Moreno Valley preps for some major development

By on August 6, 2018

Nason Street Corridor Project covers 1,800 acres, but for right now the city is focusing on a small piece that is city owned. 

Armed with a $150,000 grant from the Southern California Association of Governments, Moreno Valley is considering what it might do with approximately 60 acres of open space it owns at Nason Street and Alessandro Boulevard.

That property is part of the Nason Street Corridor, a three-mile stretch that runs from the 60 Freeway south to Iris Avenue, said Rick Sandzimier, the city’s community development director.

Three years ago, the city conducted a 138-page phase I analysis of that corridor, which covers about 1,800 acres. That study declared that the Nason Street Corridor Project will improve mobility and quality of life in the city, making it a better place to live and more attractive to future development.

Despite that effort, that land remains undeveloped.

Now Moreno Valley officials are taking a closer look at the corridor property they do own, land that they believe is ripe for development. They used the association grant to hire a consulting firm, Raimi + Associates in Berkeley, to help determine what might work on the 60 acres.

Raimi has hired several consulting firms, including a transportation expert, to help with the analysis. The study began in June and is scheduled to take one year to complete, although it could be finished a few months earlier, Sandzimier said.

An 18.5-acre parcel near the Nason-Alessandro intersection that is privately owned is also being studied, but the main focus is on the city-owned land.

“We’re concentrating on that because we have control over it,” said Sandzimier, who called the Nason-Alessandro development one of the city’s most important long-term projects. “Getting private property owners to go along with what we would like them to do can be difficult.”

At one time, city officials considered building city hall and the recreation center at the Nason Street- Alessandro intersection. That didn’t happen, and since then the parcels have sat vacant.

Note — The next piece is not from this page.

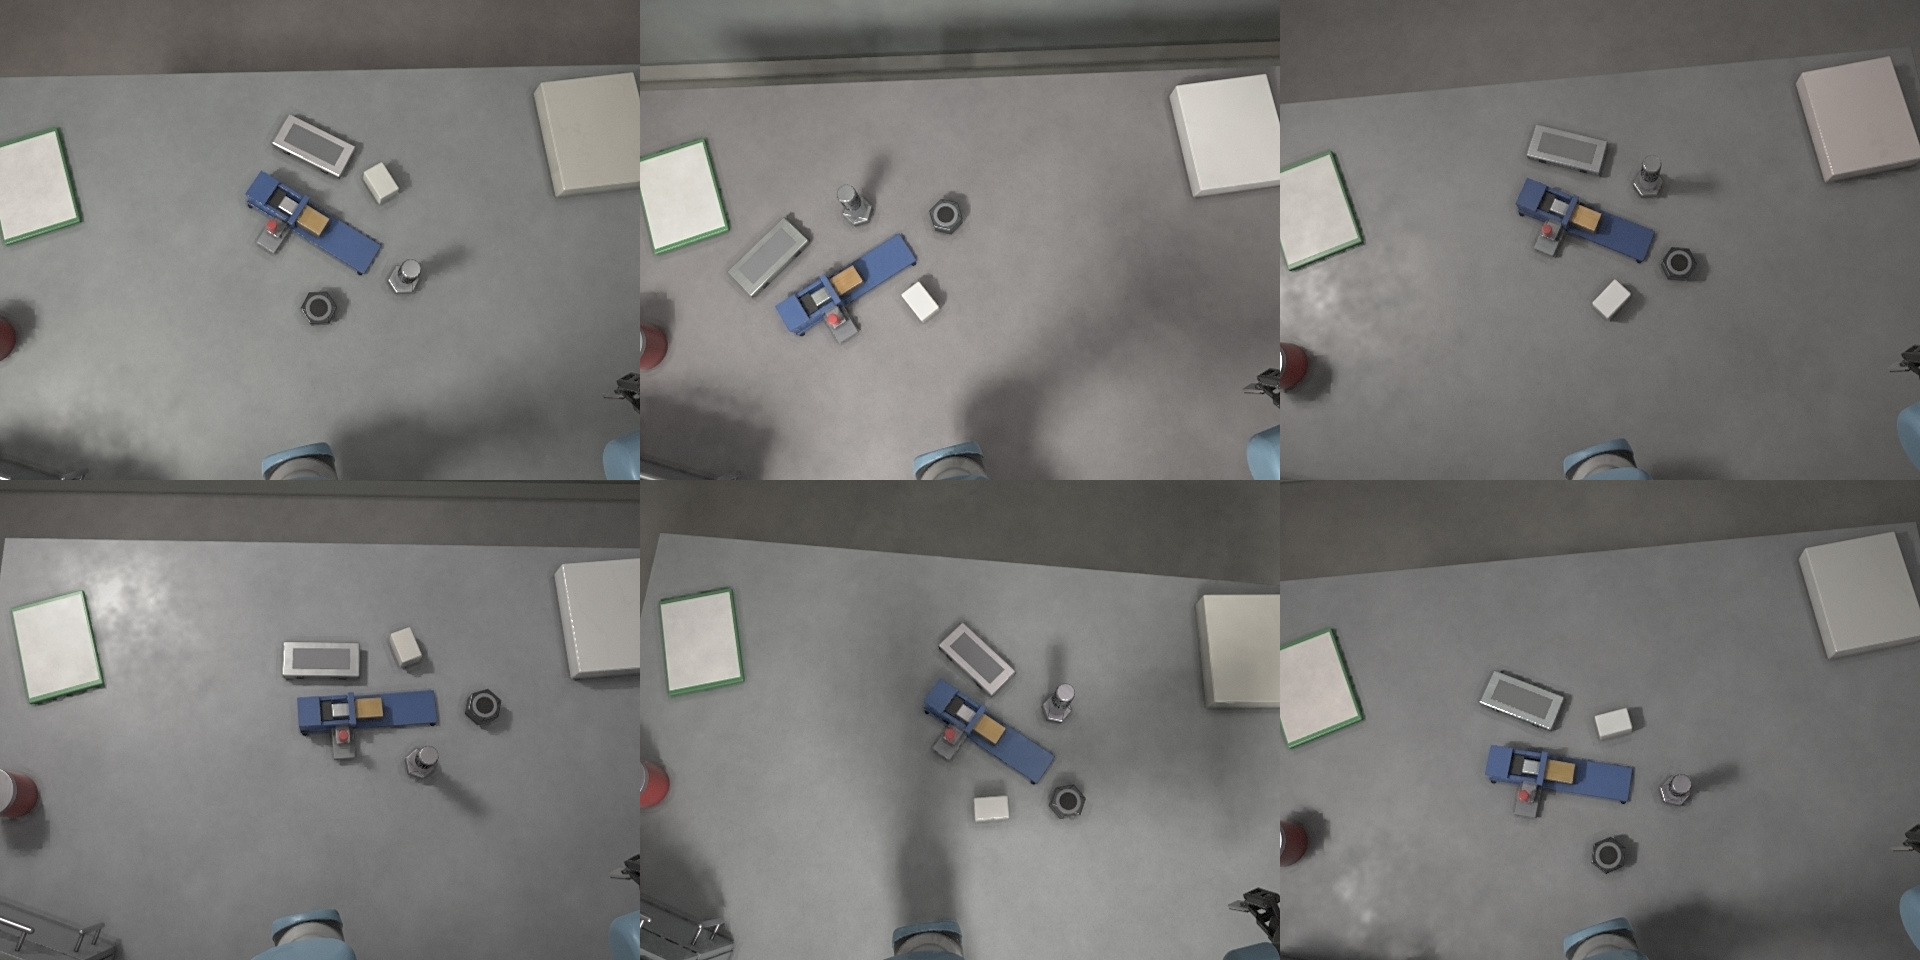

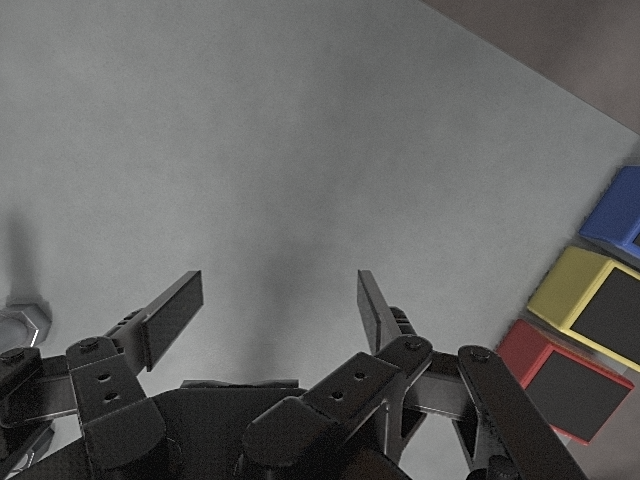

With a strong economy and the Inland region’s population growing, Moreno Valley officials see that land as ripe for commercial and mixed-use development.

The phase II plan will consider putting public transit, pedestrian walkways, bicycle paths and community gathering places within the property, according to a statement posted on the city’s website last month.

That statement asked for public input and encouraged people to stay informed by registering online with the Nason Street Corridor Plan Interest Group. It also declared development along the corridor “imperative” to Moreno Valley’s future, as it will inevitably influence development throughout the city.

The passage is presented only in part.